Le chef de l’Etat congolais, Denis Sassou-N’Guesso a invité les parlementaires de la communauté économiques des Etats de l’Afrique centrale à devenir « des acteurs pragmatiques de première ligne sur le terrain, au rythme d’un parlementaire, un Champ, de préférence chacun […] dans sa circonscription élection ». L’invite a été lancée à l’ouverture du forum des parlementaires d’Afrique Centrale sur la sécurité alimentaire et nutritionnelle qui s’est ouvert à Brazzaville, le 19 novembre 2019.

Devant les parlementaires de la sous-région Afrique Centrale, Denis Sassou-N’Guesso a rappelé la disponibilité de son pays à soutenir inlassablement les efforts de la CEEAC, dans sa marche vers l’essor socio-économique de cette partie du continent. Il les a invités à prêcher par l’exemple. « Elus du Peuple et, en votre qualité de législateurs, il vous faut montrer l’exemple… », a déclaré le chef de l’Etat congolais qui a ajouté : il faut aller au-delà des discours et des forums pour privilégier une perspective législative articulée par une vision communautaire globale.

La malnutrition est une réalité dans les familles qui ne manque pas de conséquences, à relever le chef de l’Etat congolais. « Que d’échecs scolaires sont engendrés par la disponibilité alimentaire insuffisante dans les familles et les écoles », a fait observer le président Denis Sassou-N’Guesso. Parmi les conséquences de la malnutrition, le chef de l’Etat congolais a relevé « la vulnérabilité des femmes enceintes ou allaitantes ainsi que celle des enfants en bas âge [qui] restent également préoccupante  ». Et, il s’interroge « …sur l’efficacité des politiques agricoles mises en œuvre, en rapport avec leurs capacités réelles à satisfaire la demande locale et sous régionale ».

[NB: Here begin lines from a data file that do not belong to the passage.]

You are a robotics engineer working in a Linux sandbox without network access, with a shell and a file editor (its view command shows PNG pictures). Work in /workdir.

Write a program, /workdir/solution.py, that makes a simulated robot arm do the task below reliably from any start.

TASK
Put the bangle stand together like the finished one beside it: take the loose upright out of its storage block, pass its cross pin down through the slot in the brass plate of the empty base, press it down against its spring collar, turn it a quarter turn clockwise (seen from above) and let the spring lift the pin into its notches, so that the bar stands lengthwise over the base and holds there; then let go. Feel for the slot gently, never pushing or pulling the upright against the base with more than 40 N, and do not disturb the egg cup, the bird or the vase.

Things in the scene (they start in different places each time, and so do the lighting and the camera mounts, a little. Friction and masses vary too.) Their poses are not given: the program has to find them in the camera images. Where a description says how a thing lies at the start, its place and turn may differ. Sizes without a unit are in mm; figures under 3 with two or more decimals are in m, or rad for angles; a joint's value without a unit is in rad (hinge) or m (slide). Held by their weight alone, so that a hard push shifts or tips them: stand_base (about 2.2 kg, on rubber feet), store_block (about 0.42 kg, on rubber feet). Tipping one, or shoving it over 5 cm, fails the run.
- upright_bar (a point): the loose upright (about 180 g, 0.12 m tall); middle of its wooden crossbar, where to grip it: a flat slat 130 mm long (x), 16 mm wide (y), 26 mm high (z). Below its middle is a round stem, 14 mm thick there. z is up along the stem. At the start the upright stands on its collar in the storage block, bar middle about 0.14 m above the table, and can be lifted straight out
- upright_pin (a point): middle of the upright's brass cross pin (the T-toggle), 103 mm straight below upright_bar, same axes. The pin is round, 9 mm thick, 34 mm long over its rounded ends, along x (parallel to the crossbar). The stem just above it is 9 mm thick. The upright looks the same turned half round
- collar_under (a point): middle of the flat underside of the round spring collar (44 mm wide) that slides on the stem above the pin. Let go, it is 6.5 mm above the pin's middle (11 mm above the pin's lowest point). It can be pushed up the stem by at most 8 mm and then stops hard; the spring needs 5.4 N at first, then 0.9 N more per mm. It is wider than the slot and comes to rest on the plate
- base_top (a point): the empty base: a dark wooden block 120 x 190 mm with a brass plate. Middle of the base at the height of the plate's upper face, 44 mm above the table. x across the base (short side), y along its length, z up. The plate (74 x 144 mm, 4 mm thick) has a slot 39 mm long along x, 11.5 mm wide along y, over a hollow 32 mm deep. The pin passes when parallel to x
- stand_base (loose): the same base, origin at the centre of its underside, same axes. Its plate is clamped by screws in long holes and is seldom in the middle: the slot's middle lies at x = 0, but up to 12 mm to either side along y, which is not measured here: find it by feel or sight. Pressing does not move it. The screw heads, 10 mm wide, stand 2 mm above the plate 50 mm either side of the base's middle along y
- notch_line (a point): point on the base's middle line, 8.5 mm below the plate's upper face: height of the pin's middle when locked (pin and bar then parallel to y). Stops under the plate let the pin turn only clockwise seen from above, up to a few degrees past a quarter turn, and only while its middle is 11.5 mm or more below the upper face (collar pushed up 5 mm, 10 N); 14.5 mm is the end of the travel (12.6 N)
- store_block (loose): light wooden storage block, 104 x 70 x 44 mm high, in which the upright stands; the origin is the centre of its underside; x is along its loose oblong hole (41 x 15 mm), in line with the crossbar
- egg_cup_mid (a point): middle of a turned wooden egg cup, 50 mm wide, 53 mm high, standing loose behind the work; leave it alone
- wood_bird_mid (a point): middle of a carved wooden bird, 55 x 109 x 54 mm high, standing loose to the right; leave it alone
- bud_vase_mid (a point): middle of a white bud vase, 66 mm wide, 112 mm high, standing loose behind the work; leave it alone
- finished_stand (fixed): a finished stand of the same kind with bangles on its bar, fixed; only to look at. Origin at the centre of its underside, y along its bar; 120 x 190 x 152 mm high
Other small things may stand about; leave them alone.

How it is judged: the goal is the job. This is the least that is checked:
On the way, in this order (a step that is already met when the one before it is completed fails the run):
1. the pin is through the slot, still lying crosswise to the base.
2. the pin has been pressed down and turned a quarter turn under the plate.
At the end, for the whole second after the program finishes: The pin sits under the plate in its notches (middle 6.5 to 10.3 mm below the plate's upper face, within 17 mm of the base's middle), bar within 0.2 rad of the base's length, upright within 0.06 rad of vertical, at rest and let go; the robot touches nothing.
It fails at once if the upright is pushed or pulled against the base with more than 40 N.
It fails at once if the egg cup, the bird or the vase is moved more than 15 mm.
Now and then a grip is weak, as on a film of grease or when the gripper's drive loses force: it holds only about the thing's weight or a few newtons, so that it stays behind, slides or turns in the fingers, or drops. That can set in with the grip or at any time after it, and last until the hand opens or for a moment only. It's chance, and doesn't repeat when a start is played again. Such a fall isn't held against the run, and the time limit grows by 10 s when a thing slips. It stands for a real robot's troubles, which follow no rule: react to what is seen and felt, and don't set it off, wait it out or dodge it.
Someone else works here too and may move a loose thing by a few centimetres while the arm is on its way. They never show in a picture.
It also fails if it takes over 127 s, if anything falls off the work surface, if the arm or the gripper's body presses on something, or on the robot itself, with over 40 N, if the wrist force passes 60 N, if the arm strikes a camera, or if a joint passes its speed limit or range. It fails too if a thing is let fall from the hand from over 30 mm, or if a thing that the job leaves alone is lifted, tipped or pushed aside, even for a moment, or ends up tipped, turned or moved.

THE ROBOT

Or, pour Denis Sassou-N’Guesso, « toutes ces évocations resteront sans suite tant que nos Etats ne réussiront pas à faire en sorte que la nourriture disponible devienne notre médicament quotidien de base, par sa qualité et ses vertus protectrices, voire curatives devant la maladie ». D’où, la nécessité de doter les Etats des structures modernes de conditionnement et d’infrastructures viables de transport, reliant les différents bassins de production aux pôles de consommation.

Le président de la République du Congo a souligné les potentialités qui favorisent le succès dans la lutte contre la malnutrition en Afrique centrale, une sous-région aux multiples atouts disponibles : la pluviométrie abondante, des sols de grande fertilité, un réseau hydrographique dense, des terres cultivables disponibles, un ensoleillement appréciable. Grâce à ses atouts, a-t-il renchéri, les pays de la sous-région peuvent atteindre des niveaux conséquents de sécurité alimentaire et nutritionnelle.

Le président Denis Sassou-N’Guesso a relevé que « …cet objectif ne pourra être atteint sans l’élimination des discriminations hommes-femmes et la participation de celles-ci à la prise de décision ».

C’est une problématique transversale qui augure de ce que sera, sans nul doute, la sécurité alimentaire en Afrique centrale, a rappelé Denis Sassou-N’Guesso, qui a exhorté les partenaires au développement, particulièrement la FAO, le PAM et le PIDA, à la consolider davantage.